Il est difficile de répondre à cette question simplement car la marge en retail varie selon les formats, les enseignes et les catégories de produits. Selon un rapport de l'INSEE paru le 19/11/2015, les taux de marge varient considérablement :
- pour les produits alimentaires, ils sont compris entre 13 et 27 % dans les hypermarchés et supermarchés ;
- pour les KVI, ils affichent des marges brutes proches de zéro ;
- pour certaines MDD ou références peu comparées, ils peuvent dépasser les 40 %.
Comment calculer le taux de marge en grande distribution ?
Dans la grande distribution, le taux de marge se calcule ainsi : (PVHT - PAHT) / PVHT. Un abus de langage courant dans le secteur, puisque d'autres industries parleraient plutôt de taux de marque. C'est pourtant cette convention qui s'est imposée, et que tout le monde utilise sur le terrain.
Comment augmenter les marges en retail ?
Augmenter les marges en retail ne signifie pas augmenter tous les prix. Trois leviers permettent d'améliorer la rentabilité sans sacrifier l'image-prix : le géopricing, qui concentre les investissements prix là où la pression concurrentielle le justifie ; le pilotage de la péréquation de marge dans les gammes, qui génère structurellement plus de marge ; et l'identification des produits inélastiques, peu comparés par les consommateurs, sur lesquels une remontée de prix ciblée génère du bénéfice sans impact perçu.
Qu'est-ce que le taux de marge commerciale ?
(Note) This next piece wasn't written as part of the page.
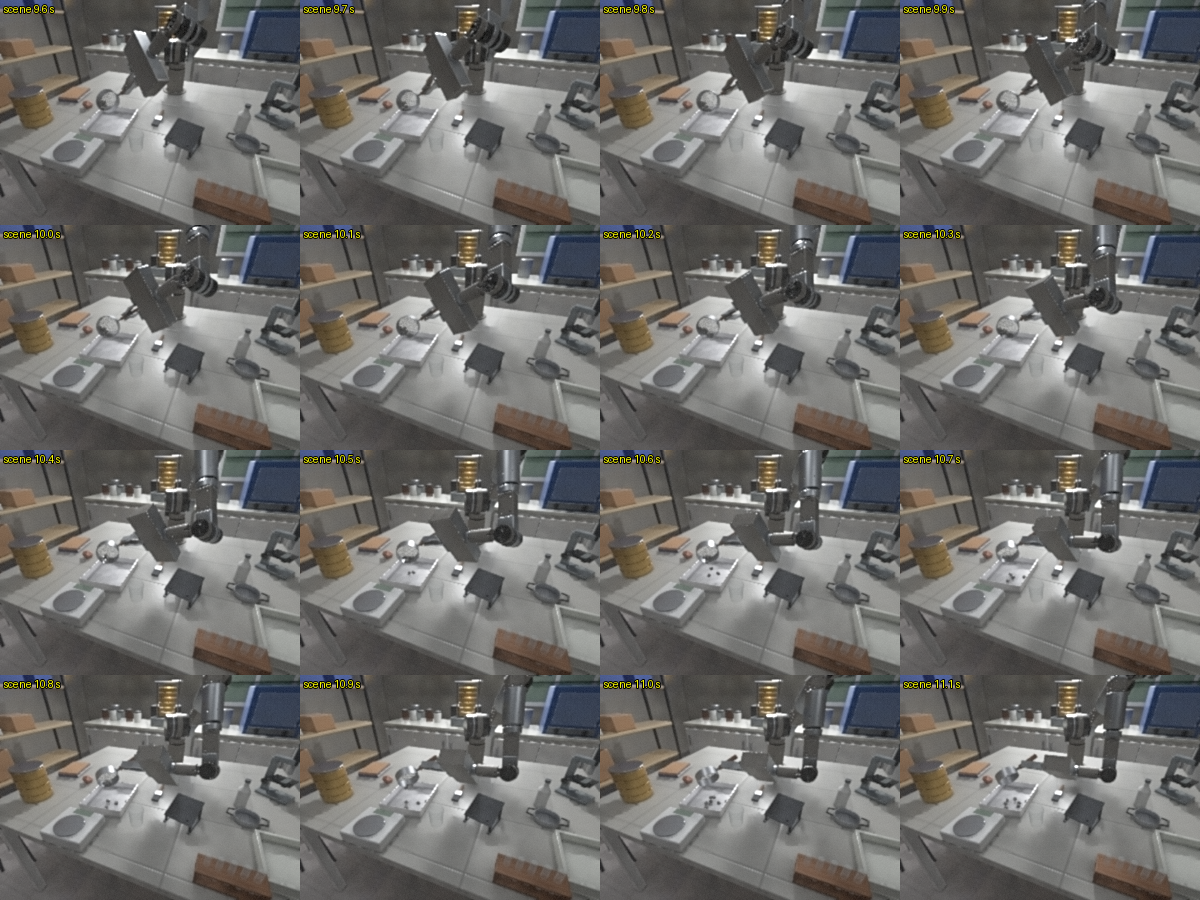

Le taux de marge commerciale est un indicateur financier qui mesure la part de marge dégagée par une entreprise sur la vente de ses produits, par rapport au coût d'achat.
Qu'est-ce qu'une marge bénéficiaire ?
La marge bénéficiaire mesure le bénéfice réellement dégagé par une entreprise après déduction de l'ensemble des frais généraux et des dépenses opérationnelles (salaires, énergie, logistique).